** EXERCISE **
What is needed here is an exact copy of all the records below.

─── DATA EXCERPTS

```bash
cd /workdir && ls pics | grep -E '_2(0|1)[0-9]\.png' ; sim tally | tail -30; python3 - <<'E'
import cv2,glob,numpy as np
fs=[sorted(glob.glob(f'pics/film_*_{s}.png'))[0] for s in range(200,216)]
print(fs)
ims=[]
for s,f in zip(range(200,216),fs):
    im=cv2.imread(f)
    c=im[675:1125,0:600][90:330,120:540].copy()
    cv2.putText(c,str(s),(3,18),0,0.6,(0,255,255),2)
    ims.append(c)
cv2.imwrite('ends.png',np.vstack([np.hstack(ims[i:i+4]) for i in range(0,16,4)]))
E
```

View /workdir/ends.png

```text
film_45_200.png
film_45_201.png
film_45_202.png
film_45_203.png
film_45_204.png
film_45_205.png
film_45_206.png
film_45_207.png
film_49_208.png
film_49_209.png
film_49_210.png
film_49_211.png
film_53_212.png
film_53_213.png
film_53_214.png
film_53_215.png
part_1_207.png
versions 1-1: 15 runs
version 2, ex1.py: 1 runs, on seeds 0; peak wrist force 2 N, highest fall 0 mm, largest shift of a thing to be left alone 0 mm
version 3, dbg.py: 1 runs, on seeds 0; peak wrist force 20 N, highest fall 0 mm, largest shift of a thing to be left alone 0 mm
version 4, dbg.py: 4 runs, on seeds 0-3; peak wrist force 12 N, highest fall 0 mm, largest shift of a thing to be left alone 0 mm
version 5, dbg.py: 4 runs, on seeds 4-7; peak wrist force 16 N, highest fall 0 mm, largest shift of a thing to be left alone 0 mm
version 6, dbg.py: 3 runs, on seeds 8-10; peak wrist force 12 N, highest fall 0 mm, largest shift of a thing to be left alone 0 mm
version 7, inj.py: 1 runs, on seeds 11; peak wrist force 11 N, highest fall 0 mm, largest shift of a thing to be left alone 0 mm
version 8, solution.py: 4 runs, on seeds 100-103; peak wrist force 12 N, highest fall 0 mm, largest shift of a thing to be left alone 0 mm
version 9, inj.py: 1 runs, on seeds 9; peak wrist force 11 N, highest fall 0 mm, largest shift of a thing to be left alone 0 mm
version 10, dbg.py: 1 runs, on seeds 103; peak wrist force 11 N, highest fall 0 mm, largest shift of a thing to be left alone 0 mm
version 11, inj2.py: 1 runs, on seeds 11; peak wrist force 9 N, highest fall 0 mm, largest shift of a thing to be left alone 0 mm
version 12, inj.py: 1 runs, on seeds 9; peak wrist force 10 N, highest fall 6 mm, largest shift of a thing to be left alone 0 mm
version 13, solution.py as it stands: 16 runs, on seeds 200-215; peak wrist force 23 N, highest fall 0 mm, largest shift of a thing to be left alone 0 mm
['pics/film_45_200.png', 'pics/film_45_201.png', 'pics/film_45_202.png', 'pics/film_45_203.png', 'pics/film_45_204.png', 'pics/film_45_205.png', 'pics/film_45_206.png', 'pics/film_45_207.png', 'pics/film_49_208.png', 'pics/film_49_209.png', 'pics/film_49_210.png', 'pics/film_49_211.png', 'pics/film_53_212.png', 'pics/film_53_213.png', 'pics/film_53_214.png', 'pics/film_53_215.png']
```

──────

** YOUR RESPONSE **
```bash
cd /workdir && ls pics | grep -E '_2(0|1)[0-9]\.png' ; sim tally | tail -30; python3 - <<'E'
import cv2,glob,numpy as np
fs=[sorted(glob.glob(f'pics/film_*_{s}.png'))[0] for s in range(200,216)]
print(fs)
ims=[]
for s,f in zip(range(200,216),fs):
    im=cv2.imread(f)
    c=im[675:1125,0:600][90:330,120:540].copy()
    cv2.putText(c,str(s),(3,18),0,0.6,(0,255,255),2)
    ims.append(c)
cv2.imwrite('ends.png',np.vstack([np.hstack(ims[i:i+4]) for i in range(0,16,4)]))
E
```

View /workdir/ends.png

```text
film_45_200.png
film_45_201.png
film_45_202.png
film_45_203.png
film_45_204.png
film_45_205.png
film_45_206.png
film_45_207.png
film_49_208.png
film_49_209.png
film_49_210.png
film_49_211.png
film_53_212.png
film_53_213.png
film_53_214.png
film_53_215.png
part_1_207.png
versions 1-1: 15 runs
version 2, ex1.py: 1 runs, on seeds 0; peak wrist force 2 N, highest fall 0 mm, largest shift of a thing to be left alone 0 mm
version 3, dbg.py: 1 runs, on seeds 0; peak wrist force 20 N, highest fall 0 mm, largest shift of a thing to be left alone 0 mm
version 4, dbg.py: 4 runs, on seeds 0-3; peak wrist force 12 N, highest fall 0 mm, largest shift of a thing to be left alone 0 mm
version 5, dbg.py: 4 runs, on seeds 4-7; peak wrist force 16 N, highest fall 0 mm, largest shift of a thing to be left alone 0 mm
version 6, dbg.py: 3 runs, on seeds 8-10; peak wrist force 12 N, highest fall 0 mm, largest shift of a thing to be left alone 0 mm
version 7, inj.py: 1 runs, on seeds 11; peak wrist force 11 N, highest fall 0 mm, largest shift of a thing to be left alone 0 mm
version 8, solution.py: 4 runs, on seeds 100-103; peak wrist force 12 N, highest fall 0 mm, largest shift of a thing to be left alone 0 mm
version 9, inj.py: 1 runs, on seeds 9; peak wrist force 11 N, highest fall 0 mm, largest shift of a thing to be left alone 0 mm
version 10, dbg.py: 1 runs, on seeds 103; peak wrist force 11 N, highest fall 0 mm, largest shift of a thing to be left alone 0 mm
version 11, inj2.py: 1 runs, on seeds 11; peak wrist force 9 N, highest fall 0 mm, largest shift of a thing to be left alone 0 mm
version 12, inj.py: 1 runs, on seeds 9; peak wrist force 10 N, highest fall 6 mm, largest shift of a thing to be left alone 0 mm
version 13, solution.py as it stands: 16 runs, on seeds 200-215; peak wrist force 23 N, highest fall 0 mm, largest shift of a thing to be left alone 0 mm
['pics/film_45_200.png', 'pics/film_45_201.png', 'pics/film_45_202.png', 'pics/film_45_203.png', 'pics/film_45_204.png', 'pics/film_45_205.png', 'pics/film_45_206.png', 'pics/film_45_207.png', 'pics/film_49_208.png', 'pics/film_49_209.png', 'pics/film_49_210.png', 'pics/film_49_211.png', 'pics/film_53_212.png', 'pics/film_53_213.png', 'pics/film_53_214.png', 'pics/film_53_215.png']
```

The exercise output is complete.